Peter Thiel doesn’t make noise. He makes moves. And his latest one says everything about where Miami is headed.

Thiel Capital, his family investment firm, just signed a full floor at 830 Brickell. 18,158 square feet on the 44th floor at $250 per square foot. That’s $4.5 million a year. A Miami-Dade record. The previous record was $225 per square foot, also at 830 Brickell, set just months ago. The ceiling keeps rising and nobody is done pushing it.

The building itself is the story within the story. 830 Brickell was developed by Vlad Doronin’s OKO Group and Cain International, designed by the same firm behind the Burj Khalifa, and delivered fully leased in 2024 with a tenant roster that reads like a who’s who of global capital: Citadel, Microsoft, Kirkland & Ellis, Thoma Bravo, Sidley Austin.
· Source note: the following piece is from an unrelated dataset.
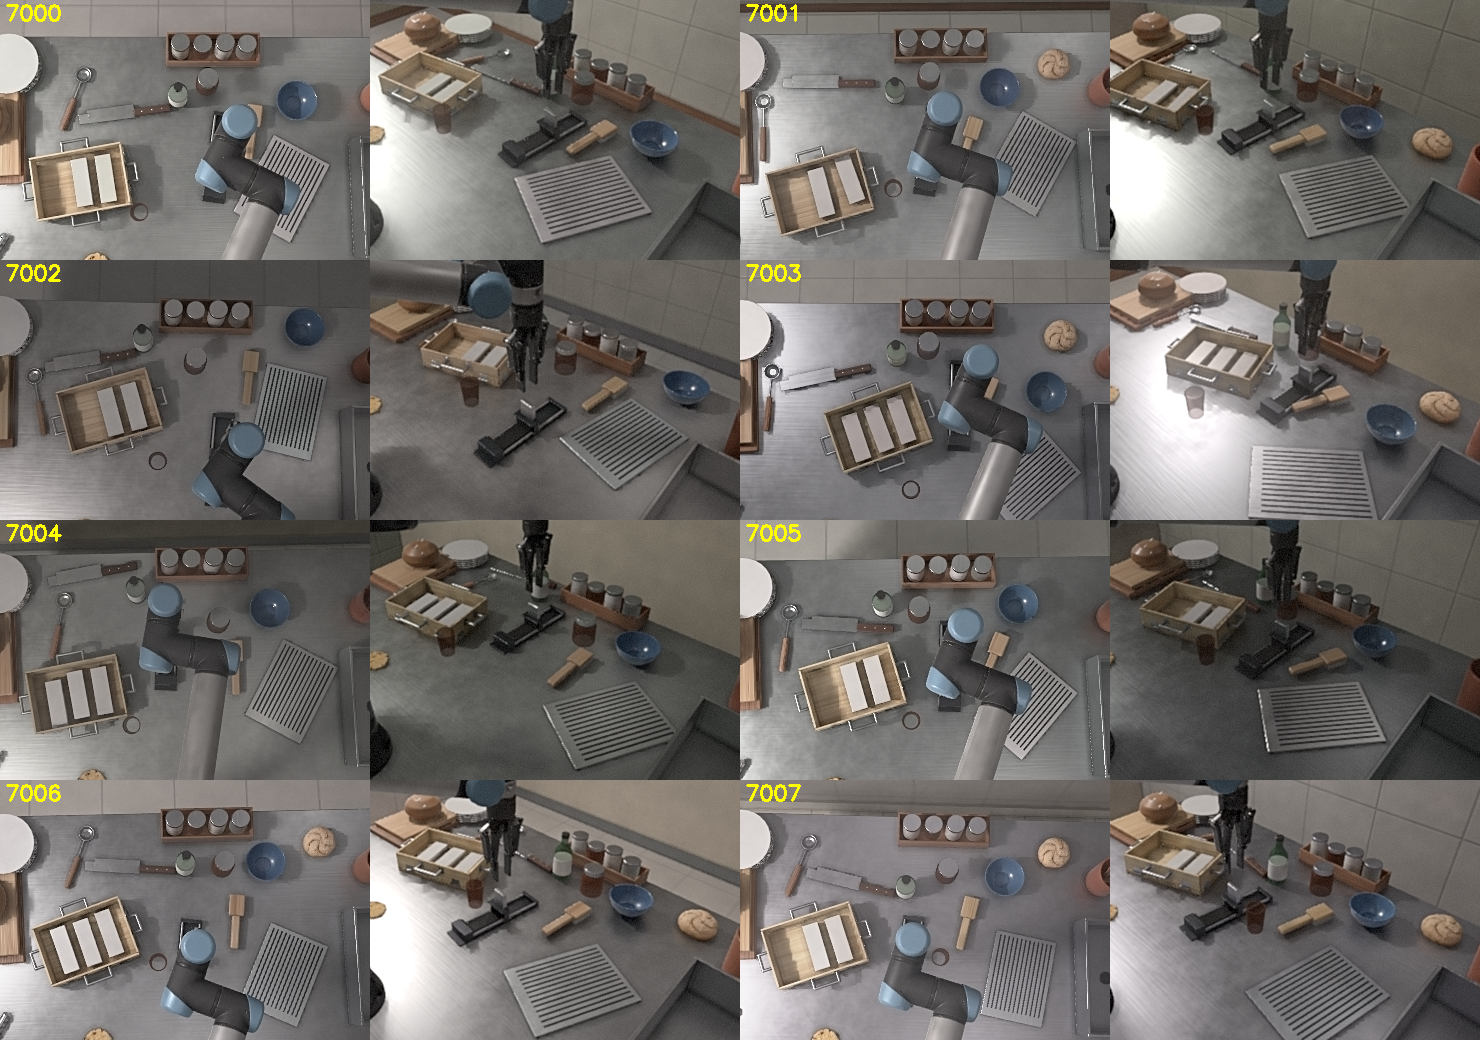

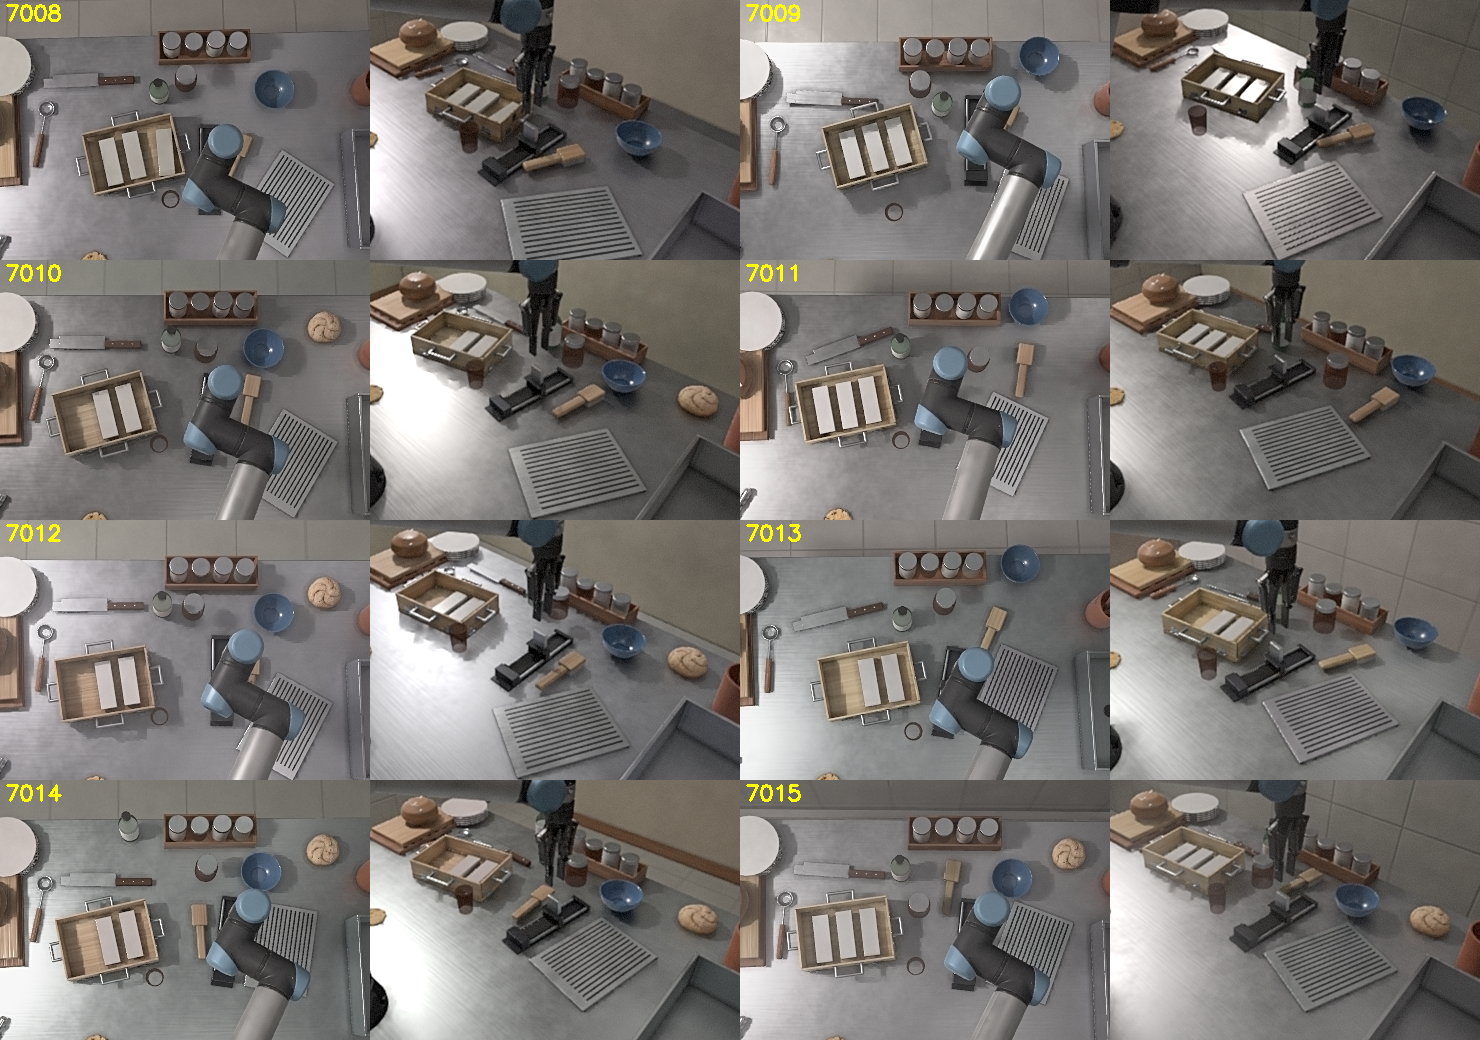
It refinanced for $630 million in December 2025. Thiel is now sitting one floor above Citadel’s Miami headquarters. That’s not an accident.

This is also not Thiel’s first Miami move. He’s had a home here since 2020. Founders Fund opened a Wynwood office in 2021. Thiel Capital quietly followed on New Year’s Eve 2025. The 830 Brickell lease is the upgrade, from creative neighborhood to the most prestigious corporate address in the city. In 2021 the top of Brickell was $60 per square foot. Today it’s $250. Manhattan’s record is $327. Miami is closing the gap faster than anyone predicted.

HOSPITALITY LOCAL INSIDER

China Grill at Bal Harbour Shops. The 90s Are Officially Back.

In 1995, two things happened that changed Miami forever. The Delano reopened on Collins Avenue and Jeffrey Chodorow opened China Grill on South Beach. Ian Schrager and Chodorow didn’t just open businesses, they opened a new version of the city. Miami became a destination that year. The kind of place people flew in for a weekend just to say they were there.